Results: Compared with GH+Pl, GH+Ox 0.03 increased adult height gain in the intention-to-treat analysis (mean ± sd, 9.5 ± 4.7 vs. 7.2 ± 4.0 cm, P = 0.02) and per-protocol analysis (9.8 ± 4.9 vs. 6.8 ± 4.4 cm, P = 0.02). Partly due to accelerated bone maturation (P < 0.001), adult height gain on GH+Ox 0.06 was not significantly different from that on GH+Pl (8.3 ± 4.7 vs. 7.2 ± 4.0 cm, P = 0.3). Breast development was slower on GH+Ox (GH+Ox 0.03, P = 0.02; GH+Ox 0.06, P = 0.05), and more girls reported virilization on GH+Ox 0.06 than on GH+Pl (P < 0.001).

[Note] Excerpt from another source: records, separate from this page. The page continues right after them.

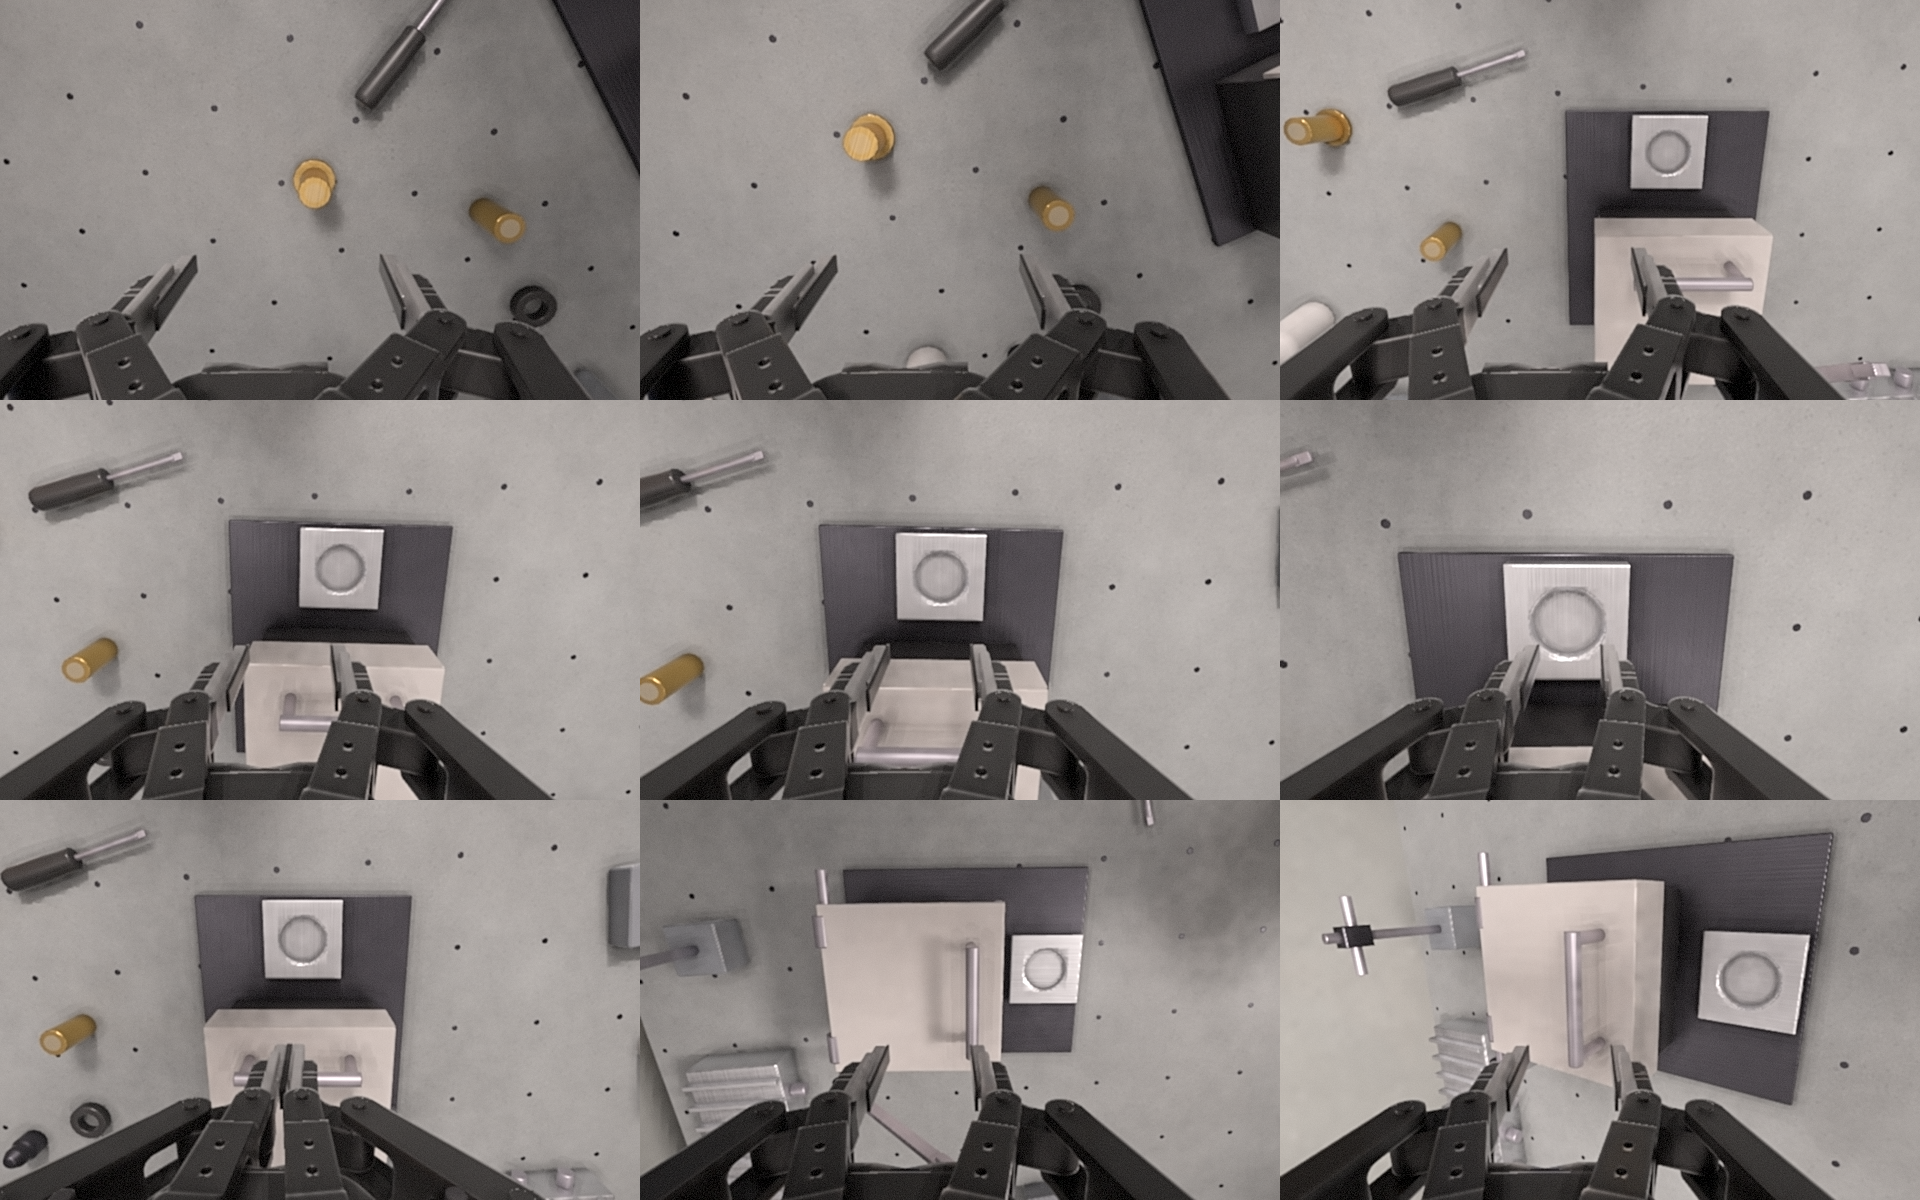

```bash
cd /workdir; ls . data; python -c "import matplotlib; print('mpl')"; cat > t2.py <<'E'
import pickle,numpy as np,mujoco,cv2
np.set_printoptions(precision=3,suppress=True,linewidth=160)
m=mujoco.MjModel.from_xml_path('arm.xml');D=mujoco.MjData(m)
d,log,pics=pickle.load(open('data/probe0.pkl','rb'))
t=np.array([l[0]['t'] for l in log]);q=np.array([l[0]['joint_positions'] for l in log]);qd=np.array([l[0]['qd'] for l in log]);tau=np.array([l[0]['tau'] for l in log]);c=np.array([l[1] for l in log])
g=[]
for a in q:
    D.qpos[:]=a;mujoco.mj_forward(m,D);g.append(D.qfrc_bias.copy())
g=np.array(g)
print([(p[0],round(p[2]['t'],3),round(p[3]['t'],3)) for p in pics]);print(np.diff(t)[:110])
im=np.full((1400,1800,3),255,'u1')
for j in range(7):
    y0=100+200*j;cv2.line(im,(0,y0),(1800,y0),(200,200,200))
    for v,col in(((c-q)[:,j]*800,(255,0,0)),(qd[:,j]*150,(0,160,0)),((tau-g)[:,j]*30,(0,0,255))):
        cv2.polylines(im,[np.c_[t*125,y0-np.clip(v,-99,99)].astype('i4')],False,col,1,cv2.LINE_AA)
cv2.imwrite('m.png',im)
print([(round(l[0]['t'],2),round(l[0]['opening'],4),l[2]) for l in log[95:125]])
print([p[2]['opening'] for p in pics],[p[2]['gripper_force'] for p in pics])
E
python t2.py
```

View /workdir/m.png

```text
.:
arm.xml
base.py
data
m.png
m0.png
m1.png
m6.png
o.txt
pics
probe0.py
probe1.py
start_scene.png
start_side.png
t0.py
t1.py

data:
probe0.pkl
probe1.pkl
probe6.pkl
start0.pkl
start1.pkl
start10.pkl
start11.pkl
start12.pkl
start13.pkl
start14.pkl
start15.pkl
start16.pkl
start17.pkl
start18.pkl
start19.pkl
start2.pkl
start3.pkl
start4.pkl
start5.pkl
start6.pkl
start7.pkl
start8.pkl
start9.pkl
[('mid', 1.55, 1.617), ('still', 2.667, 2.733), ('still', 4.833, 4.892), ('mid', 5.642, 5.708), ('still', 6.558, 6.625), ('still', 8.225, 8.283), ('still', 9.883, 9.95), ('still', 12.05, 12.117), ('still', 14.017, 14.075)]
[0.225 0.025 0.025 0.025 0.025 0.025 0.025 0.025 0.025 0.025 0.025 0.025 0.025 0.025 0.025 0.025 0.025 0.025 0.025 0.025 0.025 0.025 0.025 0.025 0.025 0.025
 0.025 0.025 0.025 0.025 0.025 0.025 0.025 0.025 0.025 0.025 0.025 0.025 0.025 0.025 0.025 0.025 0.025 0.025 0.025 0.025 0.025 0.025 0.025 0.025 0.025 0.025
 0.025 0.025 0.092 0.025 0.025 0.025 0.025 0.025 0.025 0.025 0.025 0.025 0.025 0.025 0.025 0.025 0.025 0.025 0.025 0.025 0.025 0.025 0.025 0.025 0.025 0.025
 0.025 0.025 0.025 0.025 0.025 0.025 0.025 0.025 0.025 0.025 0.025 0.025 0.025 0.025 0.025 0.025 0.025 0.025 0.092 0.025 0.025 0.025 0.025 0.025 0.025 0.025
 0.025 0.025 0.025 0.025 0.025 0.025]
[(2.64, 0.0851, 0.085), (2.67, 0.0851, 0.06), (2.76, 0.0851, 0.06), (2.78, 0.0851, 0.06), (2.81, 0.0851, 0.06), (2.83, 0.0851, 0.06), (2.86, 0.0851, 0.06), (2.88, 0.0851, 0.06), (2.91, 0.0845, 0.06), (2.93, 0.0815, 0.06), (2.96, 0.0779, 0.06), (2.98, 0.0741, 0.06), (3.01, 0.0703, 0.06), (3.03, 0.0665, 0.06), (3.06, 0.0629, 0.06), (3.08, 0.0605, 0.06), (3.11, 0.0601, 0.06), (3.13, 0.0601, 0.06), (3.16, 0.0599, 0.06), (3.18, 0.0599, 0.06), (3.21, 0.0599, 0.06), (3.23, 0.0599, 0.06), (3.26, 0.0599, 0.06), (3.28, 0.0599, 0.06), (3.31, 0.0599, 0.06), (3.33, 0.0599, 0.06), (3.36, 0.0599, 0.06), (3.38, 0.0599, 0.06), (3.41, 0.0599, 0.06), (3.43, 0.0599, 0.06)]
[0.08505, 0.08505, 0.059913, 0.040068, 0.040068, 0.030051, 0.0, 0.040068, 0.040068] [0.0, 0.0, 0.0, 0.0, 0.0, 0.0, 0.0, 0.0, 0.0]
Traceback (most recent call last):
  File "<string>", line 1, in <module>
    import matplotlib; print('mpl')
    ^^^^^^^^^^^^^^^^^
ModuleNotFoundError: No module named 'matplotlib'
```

Conclusions: In GH-treated girls with TS, we discourage the use of the conventional Ox dosage (0.06 mg/kg · d) because of its low benefit to risk ratio. The addition of Ox 0.03 mg/kg · d modestly increases adult height gain and has a fairly good safety profile, except for some deceleration of breast development.